В результате с нашей Конституцией произошло то же самое, что происходит с нами. Современная наука имеет очень веские подтверждения, что на нас влияет не только генетика и воспитание, но и особенности пребывания в утробе матери — пренатальный период.
Тяжелые роды
Из способов легализации конституции Ельцин выбрал самый рискованный. Напоминаю, что в те времена не было жесткой вертикали избиркомов во главе с одним известным кабинетом в Кремле, как это обстоит сейчас. И президент потерял в популярности по сравнению с апрелем. Многие ставили ему в вину спасение страны от фашизма и кровавой бойни. Но Ельцин хотел референдума. Правда, по действующей конституции у него не было права объявлять референдум. Поэтому он издал указ о проведении всенародного голосования в соответствии со всеми нормами закона о референдуме. Итак, акушерами оказались избиратели.
Обычно в ситуации общественного ожидания политического обновления избиратели рассматривают проект конституции как будущее любимое дитя. У нас этого не было. Было расколотое почти пополам общество и шок от недавних трагических событий. Само зачатие Конституции многими трактовалось как какие-то московские подковерные игры. Тем не менее риск оказался оправданным: за Конституцию высказалось большинство в 58,4% от принявших участие в голосовании.
Тревожная юность
Едва продрав глаза и научившись говорить, Конституция начала действовать. Она, подкрепленная Конституционным судом, дерзила папе — президенту Ельцину. Она любила своих акушеров — граждан, которые быстро сообразили, что она может их защищать, и лихо пользовались этим в судах, отсуживая у власти невыплаченные льготные деньги по многочисленным популистским законам. Она почувствовала законную гордость за себя, когда в тревожные дни экономического и политического кризиса в 1998 года сам Григорий Явлинский взывал в стенах Совета Федерации: «Главное — не трогать Конституцию!»

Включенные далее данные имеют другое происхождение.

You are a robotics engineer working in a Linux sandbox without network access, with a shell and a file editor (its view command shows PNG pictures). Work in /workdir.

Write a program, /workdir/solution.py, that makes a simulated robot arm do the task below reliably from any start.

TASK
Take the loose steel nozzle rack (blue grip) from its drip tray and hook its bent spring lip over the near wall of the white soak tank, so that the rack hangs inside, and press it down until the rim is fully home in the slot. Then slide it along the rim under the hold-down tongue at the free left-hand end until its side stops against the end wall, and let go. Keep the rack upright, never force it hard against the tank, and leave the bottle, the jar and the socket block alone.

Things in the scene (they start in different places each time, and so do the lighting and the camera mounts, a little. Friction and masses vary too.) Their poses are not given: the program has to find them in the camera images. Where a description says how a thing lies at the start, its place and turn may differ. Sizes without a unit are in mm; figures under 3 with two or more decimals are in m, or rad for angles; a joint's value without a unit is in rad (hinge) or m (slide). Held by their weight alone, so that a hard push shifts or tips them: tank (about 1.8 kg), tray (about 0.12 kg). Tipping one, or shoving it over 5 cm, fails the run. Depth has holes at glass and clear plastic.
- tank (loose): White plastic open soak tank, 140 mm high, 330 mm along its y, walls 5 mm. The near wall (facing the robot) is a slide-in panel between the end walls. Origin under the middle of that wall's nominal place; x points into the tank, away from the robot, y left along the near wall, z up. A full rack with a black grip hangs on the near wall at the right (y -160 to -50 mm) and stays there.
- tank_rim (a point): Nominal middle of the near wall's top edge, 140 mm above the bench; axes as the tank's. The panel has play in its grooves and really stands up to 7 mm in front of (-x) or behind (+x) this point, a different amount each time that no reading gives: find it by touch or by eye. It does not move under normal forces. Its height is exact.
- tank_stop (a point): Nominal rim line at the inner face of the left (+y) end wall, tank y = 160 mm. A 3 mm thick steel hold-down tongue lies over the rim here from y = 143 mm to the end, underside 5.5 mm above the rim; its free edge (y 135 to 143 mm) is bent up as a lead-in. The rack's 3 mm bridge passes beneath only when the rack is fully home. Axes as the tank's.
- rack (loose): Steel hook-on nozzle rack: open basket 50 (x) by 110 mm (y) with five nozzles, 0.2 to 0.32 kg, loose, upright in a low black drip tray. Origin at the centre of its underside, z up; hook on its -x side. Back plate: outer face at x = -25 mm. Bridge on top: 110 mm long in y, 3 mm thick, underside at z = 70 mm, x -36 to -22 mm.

Это был момент ее высшего признания. И выход из кризиса оказался абсолютно конституционным. Но всенародной любви она так и не обрела.
Женский позор
Ее одиночество и заброшенность не укрылись от внимания новой власти в новом тысячелетии. С самого начала они стали бросать на нее нехорошие плотоядные взгляды (я сам был тому свидетелем на территории этой власти). Началось гниение ее живых плодов: свободы слова, свободы предпринимательства, разделения властей, федерализма. Не то чтобы вычеркивали что-то из ее текста, как по живому, а просто наплевали. И ей было обидно.
Плевать на нее было легко и приятно. Потому что все считали, что она никому не нужна. И она страдала. Страдала и мечтала, что вот, к примеру, примут к ней поправку, чтобы было больше свобод людям и ответственности власти. Но это было во снах, все реже и реже.
Потом ей перестали сниться сны. И тогда ее просто изнасиловали. Позора она не пережила. И теперь ее нет.
Теперь сны снятся мне. Что когда-нибудь ее вспомнят и поймут, что она была не так уж дурна. Что конституция — это текст. И живет она только людьми, через них. Через неравнодушных к ней при ее жизни людей. Ведь конституция защищает только то общество, которое в состоянии защитить свою конституцию.